White House Environmental Justice – Public Comment

November 18, 2021
White House EJAC Public Meeting
Eden Bloom – Public Comment

This written comment is submitted in addition to my spoken comment made during the WHEJAC public meeting on November 17-18, 2021. Details around this issue are changing rapidly so this comment reflects what I am aware of as of November 18, 2021.

I would like to thank the White House Environmental Justice Advisory Council for this opportunity. I would also like to recognize the environmental justice communities across the country and their righteous appeals to this body. I also want to reflect and lift the commenters from Flint; the latest victims of the discrimination and injustice inherent in the state of Michigan’s air quality permitting process and the Michigan Department of Environment, Great Lakes and Energy, or EGLE.

My partner, our 3 young children and I live on the eastside of Detroit. Our house is in what is referred to as the ‘impact area’ of the newly expanded and massive Jeep Stellantis Detroit Assembly Complex.
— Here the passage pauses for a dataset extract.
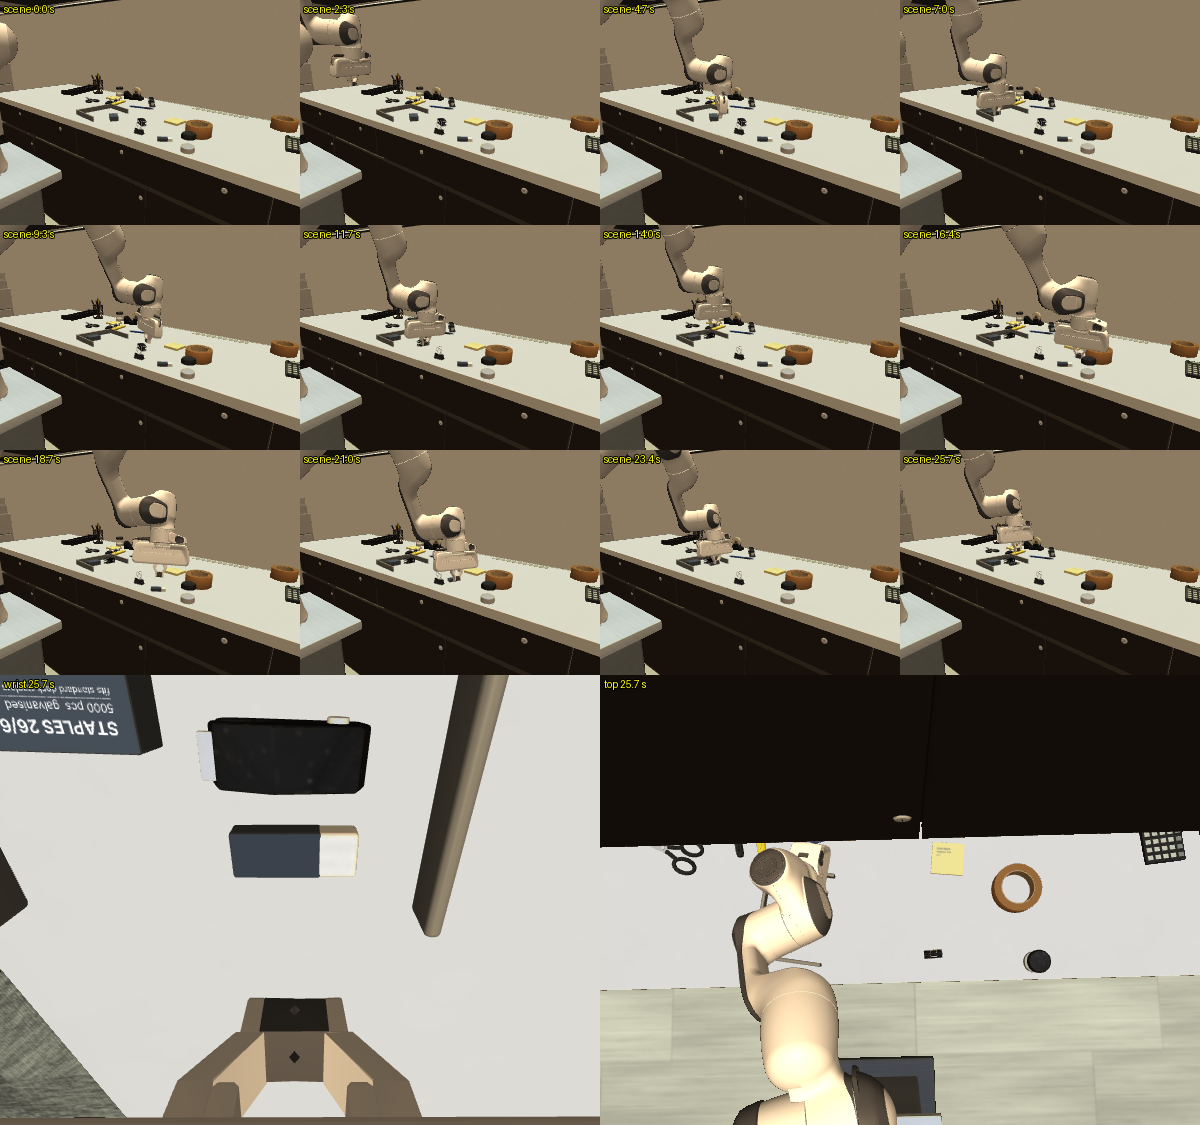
I am also an organizer with Detroit People’s Platform and have been working with my neighbors on Beniteau Street, who live in closest proximity to the plant.
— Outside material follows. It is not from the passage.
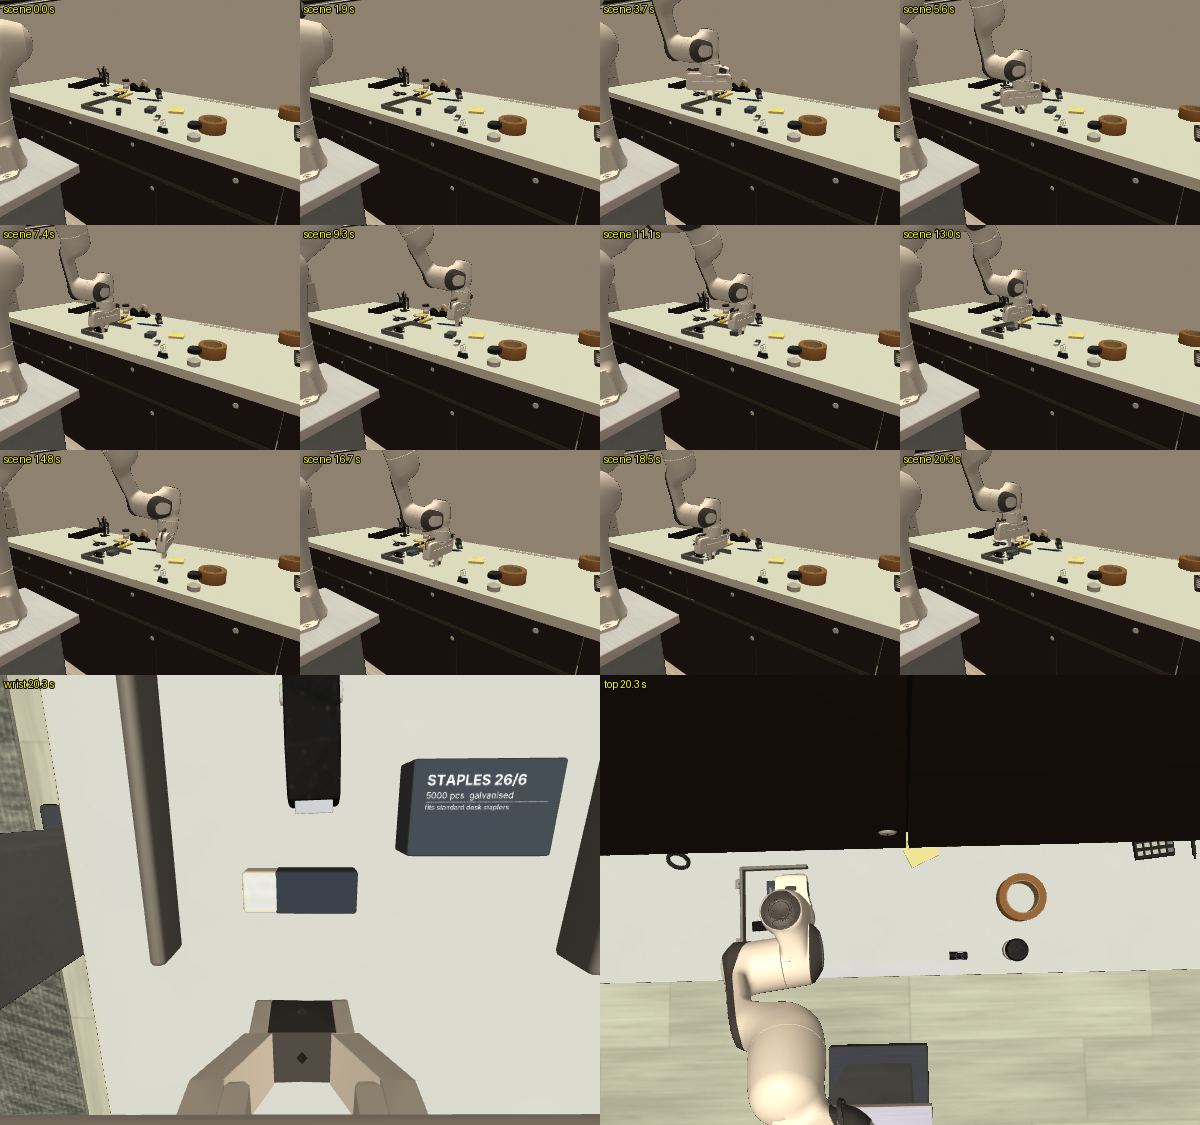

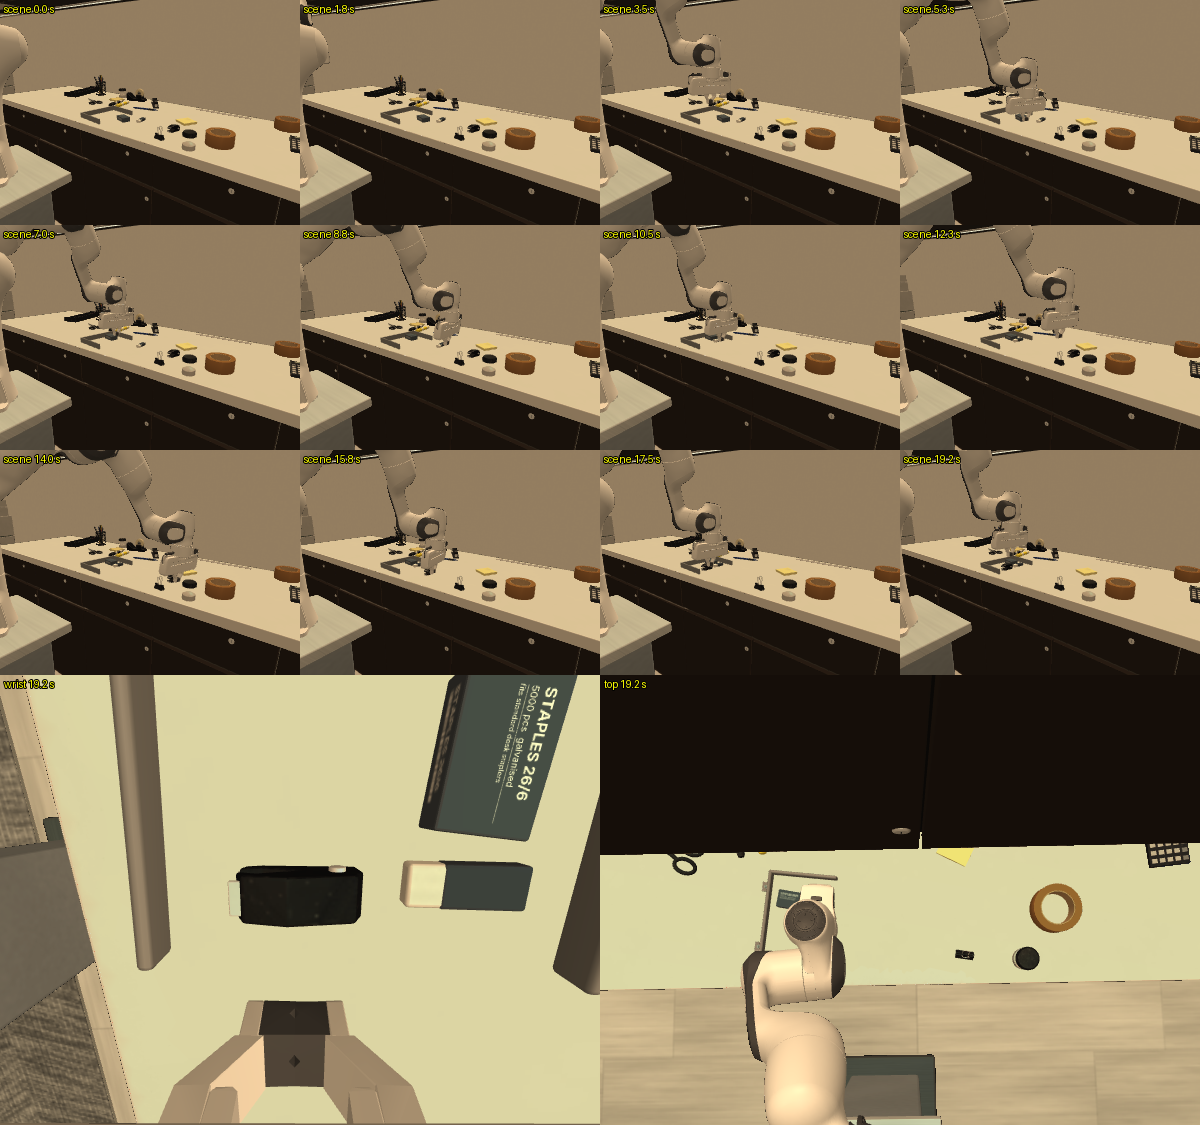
While my family and I live only blocks away from the plant and are impacted by the expansion, I’m presenting here to support the efforts of my neighbors on Beniteau. It is my belief that if the impact of this site is adequately mediated and remedied for those living right up on the complex, my family and everyone living around the plant will benefit.
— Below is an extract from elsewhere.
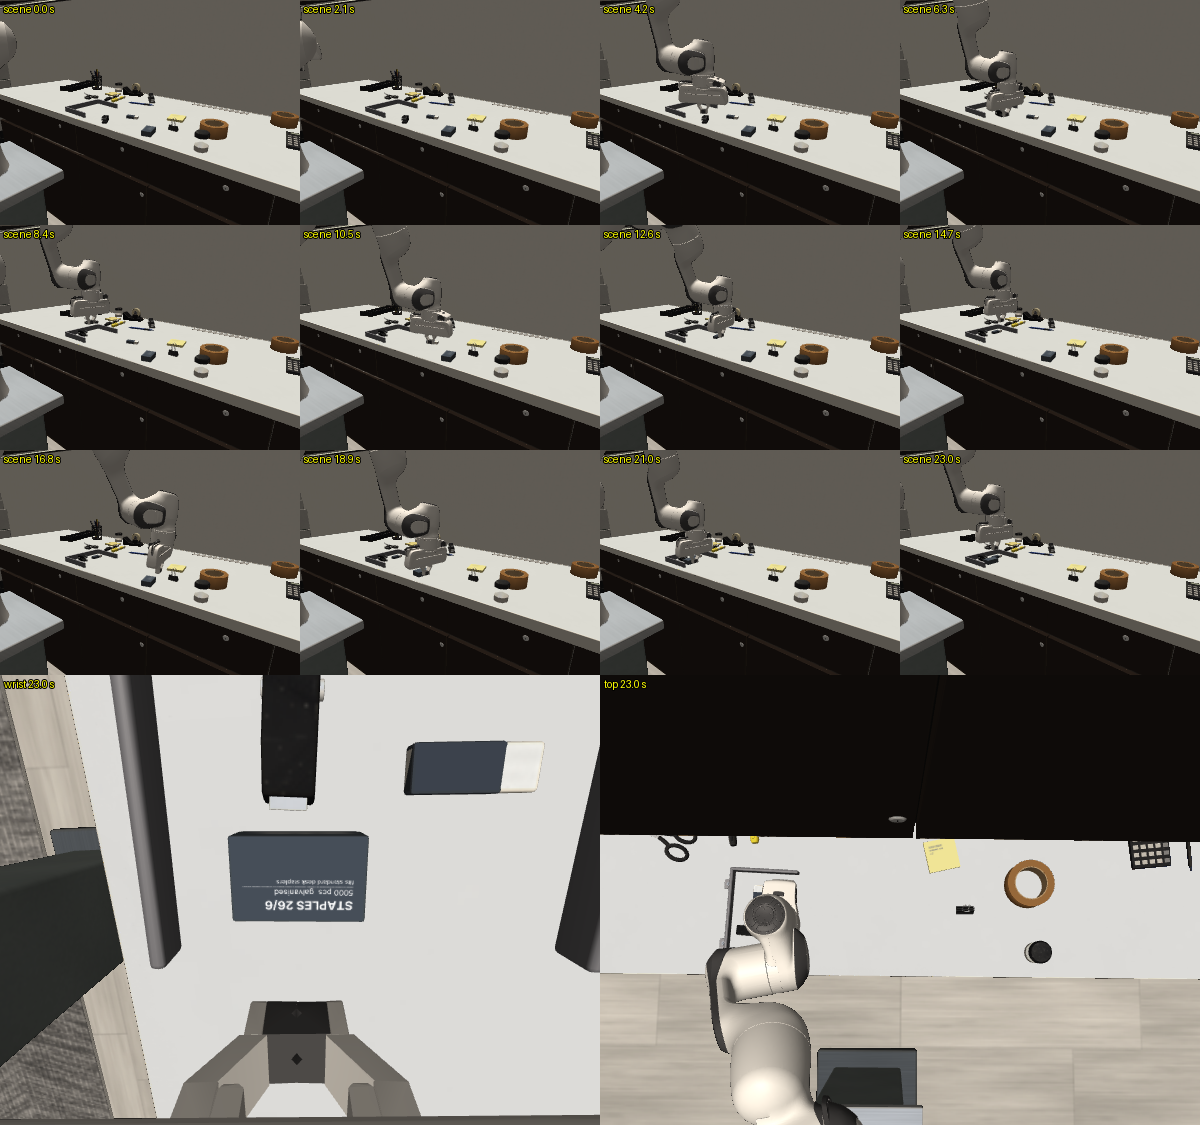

Since the expansion was announced in early 2019, EGLE has hosted 3 public hearings and approved 2 air quality permits. My neighbors and I, along with advocates and experts have participated in each public hearing EGLE has hosted.

During these hearings a primary concern, repeated through the public comments is the extreme asthma hospitalization rates in the zip codes around the site. Experts called for environmental, economic and public health impact assessments to be completed before making a decision. Others called out the environmental racism inherent in moving ahead with the expansion in a nonattainment zone for ozone by decreasing emissions at a suburban plant to offset the increase in our 94% African-American, majority Black backyards

A recent letter to EGLE from elected officials noted that EGLE was aware of a high level of preexisting respiratory conditions in the area before granting permits to the company. Solid data, emotional pleas, and righteous outrage were shared but couldn’t be heard. EGLE considers air quality permits in a vacuum and by doing so makes the residents most impacted invisible. EGLE’s website reads “Comments EGLE can consider include technical mistakes, grammar and spelling mistakes, other rules that should be considered, and other items which should be included or removed.” Further, and more to the point, “Some issues EGLE cannot consider include popularity of the action, emission sources that are not part of the action, indoor air pollution, traffic, hours of operation, noises and lighting, and zoning issues.”

This is where EGLEs inherent race-problem perpetuates itself. How is it possible for our state regulators to protect frontline or environmental justice communities they can’t see or hear? The parameters they have established to make their decisions also become the justification of their abuse. They can’t consider the national study linking long-term exposure to air pollution and COVID-19 mortality. They can’t consider that in the U.S., Black children suffer disproportionately from asthma, and are seven to eight times more likely to die of asthma than white children. The fact that communities of color face nearly 40% more exposure to toxic air pollution than white communities is not just lost on EGLE, it can’t be heard.

The new Jeep Grand Cherokee L went into production this summer and residents have reported an increase in odors and health issues since. EGLE has issued multiple violations that stem from their having to respond to resident complaints. Being overwhelmed by paint fumes, burning eyes, itchy throats and headaches, Beniteau residents have been calling the state’s Pollution Emergency Alert System (PEAS) hotline.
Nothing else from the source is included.